Helen Kelesi and Monica Seles were the defending champions, but chose not to participate together. Kelesi played alongside Andrea Temesvári-Trunkos, but lost in the quarterfinal to Mary Joe Fernández and Martina Navratilova.

Seles successfully defended her title, partnering Jennifer Capriati, by defeating Nicole Provis and Elna Reinach in the finals, 7–5, 6–2.

== Seeds ==
All seeds received a bye to the second round.

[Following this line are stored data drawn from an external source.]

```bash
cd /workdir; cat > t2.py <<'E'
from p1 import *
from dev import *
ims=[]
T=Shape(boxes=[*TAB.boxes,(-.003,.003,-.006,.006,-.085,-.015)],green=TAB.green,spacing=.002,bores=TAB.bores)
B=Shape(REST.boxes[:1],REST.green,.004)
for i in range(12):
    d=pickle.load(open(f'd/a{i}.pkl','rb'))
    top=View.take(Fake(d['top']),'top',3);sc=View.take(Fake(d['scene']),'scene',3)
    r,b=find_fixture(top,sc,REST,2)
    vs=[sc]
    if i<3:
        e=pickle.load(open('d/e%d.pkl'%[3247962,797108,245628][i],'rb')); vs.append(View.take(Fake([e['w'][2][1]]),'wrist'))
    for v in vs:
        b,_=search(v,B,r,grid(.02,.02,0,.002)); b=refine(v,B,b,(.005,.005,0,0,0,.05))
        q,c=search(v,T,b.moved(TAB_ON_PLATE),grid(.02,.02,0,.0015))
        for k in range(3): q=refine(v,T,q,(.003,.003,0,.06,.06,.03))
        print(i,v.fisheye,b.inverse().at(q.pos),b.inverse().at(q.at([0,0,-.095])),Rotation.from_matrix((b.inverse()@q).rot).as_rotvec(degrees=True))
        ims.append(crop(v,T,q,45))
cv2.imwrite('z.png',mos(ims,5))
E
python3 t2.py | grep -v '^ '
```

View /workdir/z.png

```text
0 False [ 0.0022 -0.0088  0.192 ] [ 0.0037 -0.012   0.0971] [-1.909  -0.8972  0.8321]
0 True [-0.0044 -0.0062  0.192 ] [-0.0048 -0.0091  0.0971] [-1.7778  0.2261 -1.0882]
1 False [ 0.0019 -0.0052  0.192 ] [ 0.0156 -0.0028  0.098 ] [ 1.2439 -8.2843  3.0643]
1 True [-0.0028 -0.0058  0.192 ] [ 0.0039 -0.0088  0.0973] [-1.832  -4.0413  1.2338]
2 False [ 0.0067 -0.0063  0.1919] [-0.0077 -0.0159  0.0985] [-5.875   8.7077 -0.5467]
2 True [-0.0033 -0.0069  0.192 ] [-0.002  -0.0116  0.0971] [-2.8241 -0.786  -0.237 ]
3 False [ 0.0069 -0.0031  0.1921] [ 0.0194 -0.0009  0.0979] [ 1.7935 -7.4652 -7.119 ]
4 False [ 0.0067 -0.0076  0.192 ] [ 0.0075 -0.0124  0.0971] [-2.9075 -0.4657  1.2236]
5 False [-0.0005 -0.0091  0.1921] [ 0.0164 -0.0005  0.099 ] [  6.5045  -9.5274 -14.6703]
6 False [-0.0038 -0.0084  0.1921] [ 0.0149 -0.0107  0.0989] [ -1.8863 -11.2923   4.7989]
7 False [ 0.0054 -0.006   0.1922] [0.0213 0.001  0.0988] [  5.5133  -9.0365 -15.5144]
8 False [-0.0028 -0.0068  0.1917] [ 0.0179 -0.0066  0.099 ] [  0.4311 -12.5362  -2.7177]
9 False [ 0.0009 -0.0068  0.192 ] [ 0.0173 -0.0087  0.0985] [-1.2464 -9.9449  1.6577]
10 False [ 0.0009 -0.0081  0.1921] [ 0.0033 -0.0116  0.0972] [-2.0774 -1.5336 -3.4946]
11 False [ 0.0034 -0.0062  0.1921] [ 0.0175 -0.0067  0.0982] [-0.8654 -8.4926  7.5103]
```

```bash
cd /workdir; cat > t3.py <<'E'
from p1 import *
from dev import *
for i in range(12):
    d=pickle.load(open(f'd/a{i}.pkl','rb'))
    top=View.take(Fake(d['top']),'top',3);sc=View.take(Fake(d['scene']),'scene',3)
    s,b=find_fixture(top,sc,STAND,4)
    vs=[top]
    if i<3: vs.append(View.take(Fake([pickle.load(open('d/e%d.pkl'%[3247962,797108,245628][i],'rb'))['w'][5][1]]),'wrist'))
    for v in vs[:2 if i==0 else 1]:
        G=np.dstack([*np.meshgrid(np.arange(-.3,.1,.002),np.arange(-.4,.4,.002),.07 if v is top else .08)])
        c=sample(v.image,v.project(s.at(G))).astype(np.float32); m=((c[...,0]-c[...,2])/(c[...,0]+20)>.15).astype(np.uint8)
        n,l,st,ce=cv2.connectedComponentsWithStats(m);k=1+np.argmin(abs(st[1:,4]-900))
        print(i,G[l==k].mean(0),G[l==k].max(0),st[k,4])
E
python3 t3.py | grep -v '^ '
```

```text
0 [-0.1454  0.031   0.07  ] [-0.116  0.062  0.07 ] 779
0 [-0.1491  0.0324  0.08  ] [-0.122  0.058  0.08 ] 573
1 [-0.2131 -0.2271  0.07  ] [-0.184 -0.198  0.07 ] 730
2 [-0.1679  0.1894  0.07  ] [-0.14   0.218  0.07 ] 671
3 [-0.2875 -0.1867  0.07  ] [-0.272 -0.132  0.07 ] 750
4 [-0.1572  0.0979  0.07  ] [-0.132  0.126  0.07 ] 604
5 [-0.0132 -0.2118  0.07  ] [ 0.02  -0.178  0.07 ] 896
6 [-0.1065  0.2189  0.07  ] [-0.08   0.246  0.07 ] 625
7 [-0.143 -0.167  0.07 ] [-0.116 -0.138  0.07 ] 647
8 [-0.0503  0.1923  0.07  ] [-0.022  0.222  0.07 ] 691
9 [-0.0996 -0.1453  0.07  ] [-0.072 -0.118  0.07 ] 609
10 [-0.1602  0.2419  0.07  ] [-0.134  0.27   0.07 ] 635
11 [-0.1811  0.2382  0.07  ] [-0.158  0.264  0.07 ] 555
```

1. USA Mary Joe Fernández / USA Martina Navratilova (semifinal)
2. AUS Nicole Provis / Elna Reinach (final)
3. n/a
4. Rosalyn Fairbank-Nideffer / ARG Mercedes Paz (quarterfinal)
5. USA Jennifer Capriati / YUG Monica Seles (champion)
6. CAN Helen Kelesi / HUN Andrea Temesvári-Trunkos (quarterfinal)
7. AUS Rachel McQuillan / FRA Catherine Tanvier (quarterfinal)
8. ITA Sandra Cecchini / ITA Laura Garrone (second round)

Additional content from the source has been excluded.